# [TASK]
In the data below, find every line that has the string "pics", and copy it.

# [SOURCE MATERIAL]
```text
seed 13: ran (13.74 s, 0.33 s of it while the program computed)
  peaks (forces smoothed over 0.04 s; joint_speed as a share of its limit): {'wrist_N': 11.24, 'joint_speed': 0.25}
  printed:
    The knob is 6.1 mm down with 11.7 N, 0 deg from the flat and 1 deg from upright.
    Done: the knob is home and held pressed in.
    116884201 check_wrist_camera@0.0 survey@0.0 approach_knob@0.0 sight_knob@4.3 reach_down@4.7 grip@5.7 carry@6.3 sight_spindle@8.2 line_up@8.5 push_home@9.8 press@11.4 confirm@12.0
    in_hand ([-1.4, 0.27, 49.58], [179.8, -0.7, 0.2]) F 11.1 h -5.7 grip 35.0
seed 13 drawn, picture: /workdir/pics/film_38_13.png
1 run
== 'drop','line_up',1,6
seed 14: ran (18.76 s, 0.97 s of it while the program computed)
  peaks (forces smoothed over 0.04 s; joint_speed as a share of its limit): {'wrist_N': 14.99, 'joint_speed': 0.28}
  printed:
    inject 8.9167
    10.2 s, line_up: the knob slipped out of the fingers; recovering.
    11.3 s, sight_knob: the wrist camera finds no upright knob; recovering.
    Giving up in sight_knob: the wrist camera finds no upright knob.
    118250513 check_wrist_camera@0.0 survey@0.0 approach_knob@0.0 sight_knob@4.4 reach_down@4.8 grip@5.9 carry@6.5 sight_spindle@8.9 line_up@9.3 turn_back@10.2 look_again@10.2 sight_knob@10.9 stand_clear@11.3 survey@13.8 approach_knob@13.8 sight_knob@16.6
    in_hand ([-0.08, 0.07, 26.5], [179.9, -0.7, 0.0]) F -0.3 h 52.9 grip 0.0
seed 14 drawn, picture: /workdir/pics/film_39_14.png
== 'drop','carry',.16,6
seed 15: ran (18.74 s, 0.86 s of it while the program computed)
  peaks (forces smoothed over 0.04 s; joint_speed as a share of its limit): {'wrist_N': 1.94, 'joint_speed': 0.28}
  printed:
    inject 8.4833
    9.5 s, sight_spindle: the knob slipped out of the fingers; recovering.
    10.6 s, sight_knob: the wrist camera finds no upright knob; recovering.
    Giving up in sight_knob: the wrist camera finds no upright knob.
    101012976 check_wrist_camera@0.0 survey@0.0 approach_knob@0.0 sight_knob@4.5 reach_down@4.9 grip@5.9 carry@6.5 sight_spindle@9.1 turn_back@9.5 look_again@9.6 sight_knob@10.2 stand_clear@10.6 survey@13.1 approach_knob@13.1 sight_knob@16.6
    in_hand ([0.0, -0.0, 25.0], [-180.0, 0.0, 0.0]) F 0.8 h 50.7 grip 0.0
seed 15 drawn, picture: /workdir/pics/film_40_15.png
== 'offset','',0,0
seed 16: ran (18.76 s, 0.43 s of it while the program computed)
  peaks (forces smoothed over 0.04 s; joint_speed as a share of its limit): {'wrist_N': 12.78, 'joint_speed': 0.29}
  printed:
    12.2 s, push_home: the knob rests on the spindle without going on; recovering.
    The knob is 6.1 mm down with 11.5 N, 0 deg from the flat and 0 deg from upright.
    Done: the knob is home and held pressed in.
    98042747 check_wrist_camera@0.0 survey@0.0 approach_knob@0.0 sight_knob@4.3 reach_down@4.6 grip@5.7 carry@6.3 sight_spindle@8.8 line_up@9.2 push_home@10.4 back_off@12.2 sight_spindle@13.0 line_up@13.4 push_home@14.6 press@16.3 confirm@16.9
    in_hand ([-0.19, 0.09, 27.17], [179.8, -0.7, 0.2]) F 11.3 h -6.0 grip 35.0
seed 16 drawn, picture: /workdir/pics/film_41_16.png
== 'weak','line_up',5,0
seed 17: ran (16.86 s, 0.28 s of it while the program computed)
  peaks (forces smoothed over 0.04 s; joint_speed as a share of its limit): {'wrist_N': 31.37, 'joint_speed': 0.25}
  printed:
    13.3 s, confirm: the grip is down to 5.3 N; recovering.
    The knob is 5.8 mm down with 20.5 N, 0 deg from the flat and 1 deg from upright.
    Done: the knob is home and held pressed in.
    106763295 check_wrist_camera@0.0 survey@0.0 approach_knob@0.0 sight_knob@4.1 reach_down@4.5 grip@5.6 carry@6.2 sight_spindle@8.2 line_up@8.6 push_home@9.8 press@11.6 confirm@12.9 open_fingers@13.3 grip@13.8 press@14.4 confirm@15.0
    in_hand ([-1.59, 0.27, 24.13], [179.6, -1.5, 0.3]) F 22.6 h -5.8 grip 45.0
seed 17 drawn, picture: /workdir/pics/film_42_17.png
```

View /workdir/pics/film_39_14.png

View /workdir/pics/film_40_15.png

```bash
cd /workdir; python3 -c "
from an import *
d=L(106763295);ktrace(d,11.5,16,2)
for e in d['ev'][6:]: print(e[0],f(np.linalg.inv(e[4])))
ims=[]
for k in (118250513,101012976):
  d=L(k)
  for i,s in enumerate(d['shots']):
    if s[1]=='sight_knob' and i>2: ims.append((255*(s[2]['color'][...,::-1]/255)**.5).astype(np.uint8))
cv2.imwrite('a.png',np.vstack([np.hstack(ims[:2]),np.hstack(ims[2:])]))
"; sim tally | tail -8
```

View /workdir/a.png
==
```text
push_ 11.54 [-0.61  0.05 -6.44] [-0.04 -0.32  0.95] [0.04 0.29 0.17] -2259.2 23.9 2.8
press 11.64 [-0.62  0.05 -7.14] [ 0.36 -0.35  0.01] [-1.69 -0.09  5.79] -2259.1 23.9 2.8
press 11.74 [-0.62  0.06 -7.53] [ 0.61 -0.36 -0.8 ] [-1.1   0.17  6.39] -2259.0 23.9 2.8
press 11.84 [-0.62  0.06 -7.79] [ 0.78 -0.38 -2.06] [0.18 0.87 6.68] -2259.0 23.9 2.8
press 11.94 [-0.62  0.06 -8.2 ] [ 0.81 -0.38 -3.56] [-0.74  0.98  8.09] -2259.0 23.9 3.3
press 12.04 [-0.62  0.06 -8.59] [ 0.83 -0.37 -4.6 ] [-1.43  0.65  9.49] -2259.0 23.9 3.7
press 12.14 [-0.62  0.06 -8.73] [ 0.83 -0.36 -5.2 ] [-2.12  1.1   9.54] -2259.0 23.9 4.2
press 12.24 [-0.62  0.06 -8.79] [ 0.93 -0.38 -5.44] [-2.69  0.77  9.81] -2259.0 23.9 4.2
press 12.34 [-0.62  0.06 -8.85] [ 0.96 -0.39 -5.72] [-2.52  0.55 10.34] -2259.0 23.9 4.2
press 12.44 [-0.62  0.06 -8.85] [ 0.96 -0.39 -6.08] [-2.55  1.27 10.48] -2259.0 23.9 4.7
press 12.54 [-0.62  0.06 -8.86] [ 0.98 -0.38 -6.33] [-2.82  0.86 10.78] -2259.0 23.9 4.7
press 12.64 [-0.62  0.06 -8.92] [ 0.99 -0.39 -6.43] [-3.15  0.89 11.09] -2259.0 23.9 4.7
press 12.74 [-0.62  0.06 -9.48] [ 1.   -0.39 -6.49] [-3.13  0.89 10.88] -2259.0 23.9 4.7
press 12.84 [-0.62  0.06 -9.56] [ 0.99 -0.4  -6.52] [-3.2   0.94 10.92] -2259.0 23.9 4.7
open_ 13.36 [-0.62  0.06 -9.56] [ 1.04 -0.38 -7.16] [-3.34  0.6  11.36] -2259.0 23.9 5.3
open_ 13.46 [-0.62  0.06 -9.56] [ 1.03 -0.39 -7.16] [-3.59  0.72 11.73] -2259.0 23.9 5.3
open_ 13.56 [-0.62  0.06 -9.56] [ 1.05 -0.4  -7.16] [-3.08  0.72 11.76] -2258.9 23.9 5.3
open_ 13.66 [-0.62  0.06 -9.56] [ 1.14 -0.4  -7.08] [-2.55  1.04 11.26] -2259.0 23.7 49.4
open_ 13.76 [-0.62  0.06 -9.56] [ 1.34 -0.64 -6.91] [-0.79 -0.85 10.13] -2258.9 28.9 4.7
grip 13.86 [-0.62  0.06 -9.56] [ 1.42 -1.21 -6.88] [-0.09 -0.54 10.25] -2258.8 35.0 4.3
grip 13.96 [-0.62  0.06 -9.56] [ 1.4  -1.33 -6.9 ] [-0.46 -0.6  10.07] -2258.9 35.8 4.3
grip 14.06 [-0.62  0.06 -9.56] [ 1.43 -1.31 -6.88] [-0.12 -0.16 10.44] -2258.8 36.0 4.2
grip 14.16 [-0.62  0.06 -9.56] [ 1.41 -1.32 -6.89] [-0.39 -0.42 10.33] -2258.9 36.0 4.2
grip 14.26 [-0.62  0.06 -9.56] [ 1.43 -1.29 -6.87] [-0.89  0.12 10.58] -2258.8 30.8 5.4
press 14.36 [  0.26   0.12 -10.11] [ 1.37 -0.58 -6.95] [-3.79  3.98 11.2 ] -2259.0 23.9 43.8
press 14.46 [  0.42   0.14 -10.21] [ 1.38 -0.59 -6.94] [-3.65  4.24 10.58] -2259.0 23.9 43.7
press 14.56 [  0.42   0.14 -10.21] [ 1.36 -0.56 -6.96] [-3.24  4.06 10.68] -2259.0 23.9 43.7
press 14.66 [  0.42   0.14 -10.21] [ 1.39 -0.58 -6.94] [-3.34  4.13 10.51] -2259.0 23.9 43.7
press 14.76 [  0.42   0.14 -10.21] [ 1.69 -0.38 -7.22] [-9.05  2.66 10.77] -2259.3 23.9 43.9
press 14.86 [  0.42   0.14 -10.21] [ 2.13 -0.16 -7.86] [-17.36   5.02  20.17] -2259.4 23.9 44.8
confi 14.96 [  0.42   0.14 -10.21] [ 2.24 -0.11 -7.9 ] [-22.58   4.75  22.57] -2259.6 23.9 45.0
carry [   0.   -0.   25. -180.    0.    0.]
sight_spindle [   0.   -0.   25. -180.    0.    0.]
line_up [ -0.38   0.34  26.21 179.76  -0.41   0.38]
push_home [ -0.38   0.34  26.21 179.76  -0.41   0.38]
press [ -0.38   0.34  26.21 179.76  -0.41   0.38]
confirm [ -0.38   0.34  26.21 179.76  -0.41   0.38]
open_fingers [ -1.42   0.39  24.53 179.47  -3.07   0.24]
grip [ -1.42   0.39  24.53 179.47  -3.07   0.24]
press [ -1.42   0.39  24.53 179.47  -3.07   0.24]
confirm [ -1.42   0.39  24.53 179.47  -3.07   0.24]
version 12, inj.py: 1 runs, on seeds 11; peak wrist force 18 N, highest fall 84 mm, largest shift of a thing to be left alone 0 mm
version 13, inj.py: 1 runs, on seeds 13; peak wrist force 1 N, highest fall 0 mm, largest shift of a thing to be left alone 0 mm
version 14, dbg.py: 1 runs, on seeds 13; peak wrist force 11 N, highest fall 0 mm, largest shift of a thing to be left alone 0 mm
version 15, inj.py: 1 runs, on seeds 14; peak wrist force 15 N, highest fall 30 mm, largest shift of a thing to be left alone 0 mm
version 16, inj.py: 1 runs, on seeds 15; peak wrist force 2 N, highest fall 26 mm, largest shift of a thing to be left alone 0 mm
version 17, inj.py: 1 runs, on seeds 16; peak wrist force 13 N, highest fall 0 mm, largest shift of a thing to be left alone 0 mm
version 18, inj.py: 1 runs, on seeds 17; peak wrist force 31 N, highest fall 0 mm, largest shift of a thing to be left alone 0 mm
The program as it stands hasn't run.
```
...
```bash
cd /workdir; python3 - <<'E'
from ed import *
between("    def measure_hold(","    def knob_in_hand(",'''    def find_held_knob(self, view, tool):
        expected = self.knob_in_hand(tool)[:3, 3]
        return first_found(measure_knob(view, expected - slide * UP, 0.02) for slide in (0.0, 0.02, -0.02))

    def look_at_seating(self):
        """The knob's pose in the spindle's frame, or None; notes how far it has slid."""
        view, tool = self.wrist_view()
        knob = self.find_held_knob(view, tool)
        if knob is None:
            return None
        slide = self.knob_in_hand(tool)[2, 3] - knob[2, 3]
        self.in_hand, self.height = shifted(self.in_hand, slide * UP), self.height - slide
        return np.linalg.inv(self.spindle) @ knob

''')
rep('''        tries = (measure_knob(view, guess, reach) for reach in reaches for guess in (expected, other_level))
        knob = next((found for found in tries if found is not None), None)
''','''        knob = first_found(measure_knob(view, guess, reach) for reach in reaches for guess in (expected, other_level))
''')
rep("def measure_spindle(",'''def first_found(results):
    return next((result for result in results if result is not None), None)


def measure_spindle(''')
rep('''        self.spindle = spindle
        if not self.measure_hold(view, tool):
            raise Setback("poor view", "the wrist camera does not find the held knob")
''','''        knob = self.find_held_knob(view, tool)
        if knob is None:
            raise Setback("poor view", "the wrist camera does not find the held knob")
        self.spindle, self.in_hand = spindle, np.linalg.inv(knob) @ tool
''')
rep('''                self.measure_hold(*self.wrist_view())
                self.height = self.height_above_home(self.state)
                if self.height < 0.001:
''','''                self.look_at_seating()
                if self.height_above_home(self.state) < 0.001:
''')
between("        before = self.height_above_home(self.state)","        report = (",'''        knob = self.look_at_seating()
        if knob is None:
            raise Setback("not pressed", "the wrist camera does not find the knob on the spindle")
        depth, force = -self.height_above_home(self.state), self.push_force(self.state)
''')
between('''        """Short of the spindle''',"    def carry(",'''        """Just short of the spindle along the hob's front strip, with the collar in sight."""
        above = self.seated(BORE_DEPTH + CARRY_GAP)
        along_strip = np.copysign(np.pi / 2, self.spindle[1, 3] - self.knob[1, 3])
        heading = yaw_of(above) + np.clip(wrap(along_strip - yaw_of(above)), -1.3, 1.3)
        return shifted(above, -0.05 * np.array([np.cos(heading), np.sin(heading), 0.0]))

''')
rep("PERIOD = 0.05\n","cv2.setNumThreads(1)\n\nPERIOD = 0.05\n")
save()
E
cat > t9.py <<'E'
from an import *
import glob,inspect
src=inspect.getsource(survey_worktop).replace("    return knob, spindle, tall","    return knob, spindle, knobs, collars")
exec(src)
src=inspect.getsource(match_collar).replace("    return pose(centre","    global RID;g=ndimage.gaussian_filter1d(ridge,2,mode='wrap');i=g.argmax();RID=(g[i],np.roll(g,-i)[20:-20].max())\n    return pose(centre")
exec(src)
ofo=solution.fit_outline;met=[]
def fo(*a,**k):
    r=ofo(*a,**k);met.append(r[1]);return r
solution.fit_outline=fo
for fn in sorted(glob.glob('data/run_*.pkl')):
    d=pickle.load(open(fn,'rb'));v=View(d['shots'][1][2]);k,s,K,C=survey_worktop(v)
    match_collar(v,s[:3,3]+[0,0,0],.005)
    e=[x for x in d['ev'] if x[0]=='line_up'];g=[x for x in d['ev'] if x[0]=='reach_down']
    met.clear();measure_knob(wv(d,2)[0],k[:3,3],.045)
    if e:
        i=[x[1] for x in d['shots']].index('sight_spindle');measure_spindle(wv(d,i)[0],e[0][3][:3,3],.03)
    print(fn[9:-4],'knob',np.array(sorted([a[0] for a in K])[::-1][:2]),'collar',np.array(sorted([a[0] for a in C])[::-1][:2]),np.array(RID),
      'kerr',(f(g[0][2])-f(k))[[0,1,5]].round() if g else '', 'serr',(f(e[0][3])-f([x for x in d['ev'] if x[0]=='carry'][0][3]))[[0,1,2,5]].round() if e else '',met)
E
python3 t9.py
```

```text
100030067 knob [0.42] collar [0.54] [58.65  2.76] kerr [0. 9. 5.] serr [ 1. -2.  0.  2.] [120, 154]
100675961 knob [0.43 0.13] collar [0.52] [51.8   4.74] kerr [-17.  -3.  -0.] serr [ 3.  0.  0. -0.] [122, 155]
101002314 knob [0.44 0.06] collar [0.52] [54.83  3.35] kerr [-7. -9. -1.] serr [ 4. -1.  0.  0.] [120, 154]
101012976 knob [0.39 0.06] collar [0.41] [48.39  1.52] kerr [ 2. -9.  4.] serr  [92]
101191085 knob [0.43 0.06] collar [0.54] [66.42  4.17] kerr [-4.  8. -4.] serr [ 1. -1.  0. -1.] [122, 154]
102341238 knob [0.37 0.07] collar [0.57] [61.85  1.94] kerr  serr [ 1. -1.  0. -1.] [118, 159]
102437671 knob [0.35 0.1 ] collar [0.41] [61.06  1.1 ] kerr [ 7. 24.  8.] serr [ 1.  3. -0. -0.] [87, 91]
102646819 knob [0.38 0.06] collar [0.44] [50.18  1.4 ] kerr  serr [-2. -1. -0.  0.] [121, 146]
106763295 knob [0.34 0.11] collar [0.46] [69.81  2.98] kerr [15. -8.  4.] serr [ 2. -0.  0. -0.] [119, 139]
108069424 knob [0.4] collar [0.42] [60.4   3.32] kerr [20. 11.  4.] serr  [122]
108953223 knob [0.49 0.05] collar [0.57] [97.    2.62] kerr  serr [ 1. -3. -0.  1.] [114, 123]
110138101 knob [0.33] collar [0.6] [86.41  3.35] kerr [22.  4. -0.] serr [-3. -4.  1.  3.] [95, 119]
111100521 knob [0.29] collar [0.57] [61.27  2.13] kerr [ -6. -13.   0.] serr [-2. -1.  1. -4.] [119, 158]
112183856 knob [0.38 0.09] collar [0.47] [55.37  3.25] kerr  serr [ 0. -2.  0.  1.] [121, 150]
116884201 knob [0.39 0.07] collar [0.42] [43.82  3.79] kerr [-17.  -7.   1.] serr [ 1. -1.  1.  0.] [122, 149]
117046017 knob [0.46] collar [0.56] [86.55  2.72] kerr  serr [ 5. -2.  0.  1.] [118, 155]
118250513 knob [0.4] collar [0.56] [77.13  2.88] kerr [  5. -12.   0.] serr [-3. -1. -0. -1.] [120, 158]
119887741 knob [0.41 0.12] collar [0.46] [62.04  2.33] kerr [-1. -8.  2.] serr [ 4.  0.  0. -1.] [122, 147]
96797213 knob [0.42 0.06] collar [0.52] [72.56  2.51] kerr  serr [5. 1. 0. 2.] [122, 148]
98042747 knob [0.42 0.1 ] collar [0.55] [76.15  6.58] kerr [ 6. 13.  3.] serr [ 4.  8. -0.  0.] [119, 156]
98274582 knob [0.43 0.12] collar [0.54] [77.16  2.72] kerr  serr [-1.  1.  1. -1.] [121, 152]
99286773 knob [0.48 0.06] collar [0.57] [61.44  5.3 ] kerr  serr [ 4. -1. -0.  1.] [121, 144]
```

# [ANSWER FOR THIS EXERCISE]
seed 13 drawn, picture: /workdir/pics/film_38_13.png
seed 14 drawn, picture: /workdir/pics/film_39_14.png
seed 15 drawn, picture: /workdir/pics/film_40_15.png
seed 16 drawn, picture: /workdir/pics/film_41_16.png
seed 17 drawn, picture: /workdir/pics/film_42_17.png
View /workdir/pics/film_39_14.png
View /workdir/pics/film_40_15.png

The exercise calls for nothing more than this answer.